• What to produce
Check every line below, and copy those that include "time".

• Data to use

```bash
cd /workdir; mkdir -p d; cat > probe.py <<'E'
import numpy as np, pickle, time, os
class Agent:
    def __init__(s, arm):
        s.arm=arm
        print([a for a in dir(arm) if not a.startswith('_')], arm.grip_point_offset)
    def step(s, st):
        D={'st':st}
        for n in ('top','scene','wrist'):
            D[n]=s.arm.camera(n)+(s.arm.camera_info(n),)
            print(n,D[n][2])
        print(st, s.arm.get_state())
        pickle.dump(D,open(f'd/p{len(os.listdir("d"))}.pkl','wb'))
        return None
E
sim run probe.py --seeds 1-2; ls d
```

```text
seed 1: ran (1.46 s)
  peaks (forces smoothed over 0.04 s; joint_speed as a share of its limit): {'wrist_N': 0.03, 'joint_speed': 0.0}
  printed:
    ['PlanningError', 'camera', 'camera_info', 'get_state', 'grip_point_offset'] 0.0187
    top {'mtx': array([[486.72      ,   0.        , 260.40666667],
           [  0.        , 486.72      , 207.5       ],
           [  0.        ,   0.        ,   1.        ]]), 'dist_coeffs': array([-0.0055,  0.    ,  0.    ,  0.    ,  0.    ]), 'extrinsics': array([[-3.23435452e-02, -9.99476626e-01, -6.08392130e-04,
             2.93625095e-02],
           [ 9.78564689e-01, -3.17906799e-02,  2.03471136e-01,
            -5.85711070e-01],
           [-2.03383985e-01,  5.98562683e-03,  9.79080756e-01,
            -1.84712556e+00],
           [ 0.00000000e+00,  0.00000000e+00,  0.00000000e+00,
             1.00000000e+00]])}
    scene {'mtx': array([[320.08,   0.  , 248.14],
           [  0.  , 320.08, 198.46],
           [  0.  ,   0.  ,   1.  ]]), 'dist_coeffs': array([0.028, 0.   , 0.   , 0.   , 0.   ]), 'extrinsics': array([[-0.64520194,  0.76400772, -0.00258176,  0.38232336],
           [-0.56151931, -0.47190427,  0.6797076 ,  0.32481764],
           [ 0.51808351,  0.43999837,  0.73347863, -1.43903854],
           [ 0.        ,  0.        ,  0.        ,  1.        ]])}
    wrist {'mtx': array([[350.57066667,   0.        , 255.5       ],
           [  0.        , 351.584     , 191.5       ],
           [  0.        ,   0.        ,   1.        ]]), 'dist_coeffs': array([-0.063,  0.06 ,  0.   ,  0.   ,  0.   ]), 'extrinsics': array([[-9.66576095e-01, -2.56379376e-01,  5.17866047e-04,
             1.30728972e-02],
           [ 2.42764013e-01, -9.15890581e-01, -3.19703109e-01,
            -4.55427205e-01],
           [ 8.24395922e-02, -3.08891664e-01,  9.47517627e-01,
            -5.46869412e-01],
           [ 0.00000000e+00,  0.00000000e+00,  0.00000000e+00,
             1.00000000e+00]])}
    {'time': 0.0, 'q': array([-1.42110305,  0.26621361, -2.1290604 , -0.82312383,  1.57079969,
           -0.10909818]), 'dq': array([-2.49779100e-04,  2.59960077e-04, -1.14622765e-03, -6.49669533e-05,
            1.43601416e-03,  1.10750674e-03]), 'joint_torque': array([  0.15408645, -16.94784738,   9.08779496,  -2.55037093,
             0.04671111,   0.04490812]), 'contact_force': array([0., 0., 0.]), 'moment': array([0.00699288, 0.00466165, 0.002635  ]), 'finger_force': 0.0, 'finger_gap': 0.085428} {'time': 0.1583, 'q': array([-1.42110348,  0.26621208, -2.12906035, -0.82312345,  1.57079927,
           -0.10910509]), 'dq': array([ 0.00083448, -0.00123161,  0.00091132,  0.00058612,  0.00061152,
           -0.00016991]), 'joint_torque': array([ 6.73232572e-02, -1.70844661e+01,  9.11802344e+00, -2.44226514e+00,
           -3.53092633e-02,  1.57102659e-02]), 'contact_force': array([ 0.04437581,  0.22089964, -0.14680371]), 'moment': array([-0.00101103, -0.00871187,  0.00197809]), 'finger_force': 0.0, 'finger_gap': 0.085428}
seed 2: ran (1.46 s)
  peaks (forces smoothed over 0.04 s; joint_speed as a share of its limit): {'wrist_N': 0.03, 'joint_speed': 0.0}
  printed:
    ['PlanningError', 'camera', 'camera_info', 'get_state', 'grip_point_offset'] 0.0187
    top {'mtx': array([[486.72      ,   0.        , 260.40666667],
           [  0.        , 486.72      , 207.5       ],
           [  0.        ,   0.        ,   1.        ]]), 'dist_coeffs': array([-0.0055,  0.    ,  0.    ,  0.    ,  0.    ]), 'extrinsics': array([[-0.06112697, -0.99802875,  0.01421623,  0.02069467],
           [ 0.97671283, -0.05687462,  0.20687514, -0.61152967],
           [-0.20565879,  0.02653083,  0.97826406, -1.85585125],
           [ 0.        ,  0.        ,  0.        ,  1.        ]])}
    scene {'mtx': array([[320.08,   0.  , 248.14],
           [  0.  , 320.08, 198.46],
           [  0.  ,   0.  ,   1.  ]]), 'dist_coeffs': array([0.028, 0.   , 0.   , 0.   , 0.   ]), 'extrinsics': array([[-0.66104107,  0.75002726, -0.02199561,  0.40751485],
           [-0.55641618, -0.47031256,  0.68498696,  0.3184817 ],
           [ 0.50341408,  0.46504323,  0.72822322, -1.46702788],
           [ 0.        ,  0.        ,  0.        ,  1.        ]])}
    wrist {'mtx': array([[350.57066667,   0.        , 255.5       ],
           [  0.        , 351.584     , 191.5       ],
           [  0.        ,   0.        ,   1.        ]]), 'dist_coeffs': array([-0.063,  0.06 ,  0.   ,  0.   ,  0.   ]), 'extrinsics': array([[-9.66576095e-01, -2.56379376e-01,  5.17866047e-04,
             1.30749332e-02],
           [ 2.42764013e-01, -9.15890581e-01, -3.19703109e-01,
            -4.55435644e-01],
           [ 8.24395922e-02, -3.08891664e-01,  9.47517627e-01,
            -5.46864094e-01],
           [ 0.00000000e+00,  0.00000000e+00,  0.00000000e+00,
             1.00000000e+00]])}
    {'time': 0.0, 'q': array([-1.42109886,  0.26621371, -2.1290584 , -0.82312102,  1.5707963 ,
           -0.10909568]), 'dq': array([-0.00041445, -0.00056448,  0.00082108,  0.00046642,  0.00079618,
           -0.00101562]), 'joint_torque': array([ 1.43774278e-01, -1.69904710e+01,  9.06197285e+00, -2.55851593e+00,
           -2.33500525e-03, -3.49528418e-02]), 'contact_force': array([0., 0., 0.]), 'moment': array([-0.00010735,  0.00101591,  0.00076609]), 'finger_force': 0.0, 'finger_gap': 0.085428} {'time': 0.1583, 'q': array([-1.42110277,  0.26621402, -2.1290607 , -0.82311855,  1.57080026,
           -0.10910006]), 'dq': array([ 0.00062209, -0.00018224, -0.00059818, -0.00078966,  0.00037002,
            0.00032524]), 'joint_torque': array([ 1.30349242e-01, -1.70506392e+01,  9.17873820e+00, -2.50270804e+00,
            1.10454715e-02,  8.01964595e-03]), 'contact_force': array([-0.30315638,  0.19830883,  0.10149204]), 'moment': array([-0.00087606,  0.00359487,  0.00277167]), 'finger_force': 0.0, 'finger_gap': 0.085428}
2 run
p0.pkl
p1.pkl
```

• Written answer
import numpy as np, pickle, time, os
    {'time': 0.0, 'q': array([-1.42110305,  0.26621361, -2.1290604 , -0.82312383,  1.57079969,
             0.04671111,   0.04490812]), 'contact_force': array([0., 0., 0.]), 'moment': array([0.00699288, 0.00466165, 0.002635  ]), 'finger_force': 0.0, 'finger_gap': 0.085428} {'time': 0.1583, 'q': array([-1.42110348,  0.26621208, -2.12906035, -0.82312345,  1.57079927,
    {'time': 0.0, 'q': array([-1.42109886,  0.26621371, -2.1290584 , -0.82312102,  1.5707963 ,
           -2.33500525e-03, -3.49528418e-02]), 'contact_force': array([0., 0., 0.]), 'moment': array([-0.00010735,  0.00101591,  0.00076609]), 'finger_force': 0.0, 'finger_gap': 0.085428} {'time': 0.1583, 'q': array([-1.42110277,  0.26621402, -2.1290607 , -0.82311855,  1.57080026,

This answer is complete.